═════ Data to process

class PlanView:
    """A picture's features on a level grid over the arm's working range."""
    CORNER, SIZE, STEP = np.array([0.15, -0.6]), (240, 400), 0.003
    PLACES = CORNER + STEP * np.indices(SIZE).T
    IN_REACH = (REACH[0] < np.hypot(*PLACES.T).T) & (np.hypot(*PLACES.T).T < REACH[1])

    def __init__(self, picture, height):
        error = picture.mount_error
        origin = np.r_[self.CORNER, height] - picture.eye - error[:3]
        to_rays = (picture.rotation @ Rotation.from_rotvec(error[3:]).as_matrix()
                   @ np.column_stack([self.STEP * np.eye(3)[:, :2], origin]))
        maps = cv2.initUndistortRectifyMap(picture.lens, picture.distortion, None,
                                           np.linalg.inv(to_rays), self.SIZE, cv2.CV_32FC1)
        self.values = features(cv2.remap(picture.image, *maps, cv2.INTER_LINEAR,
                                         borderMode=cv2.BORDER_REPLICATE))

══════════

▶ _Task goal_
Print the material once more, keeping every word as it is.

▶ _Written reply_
class PlanView:
    """A picture's features on a level grid over the arm's working range."""
    CORNER, SIZE, STEP = np.array([0.15, -0.6]), (240, 400), 0.003
    PLACES = CORNER + STEP * np.indices(SIZE).T
    IN_REACH = (REACH[0] < np.hypot(*PLACES.T).T) & (np.hypot(*PLACES.T).T < REACH[1])

    def __init__(self, picture, height):
        error = picture.mount_error
        origin = np.r_[self.CORNER, height] - picture.eye - error[:3]
        to_rays = (picture.rotation @ Rotation.from_rotvec(error[3:]).as_matrix()
                   @ np.column_stack([self.STEP * np.eye(3)[:, :2], origin]))
        maps = cv2.initUndistortRectifyMap(picture.lens, picture.distortion, None,
                                           np.linalg.inv(to_rays), self.SIZE, cv2.CV_32FC1)
        self.values = features(cv2.remap(picture.image, *maps, cv2.INTER_LINEAR,
                                         borderMode=cv2.BORDER_REPLICATE))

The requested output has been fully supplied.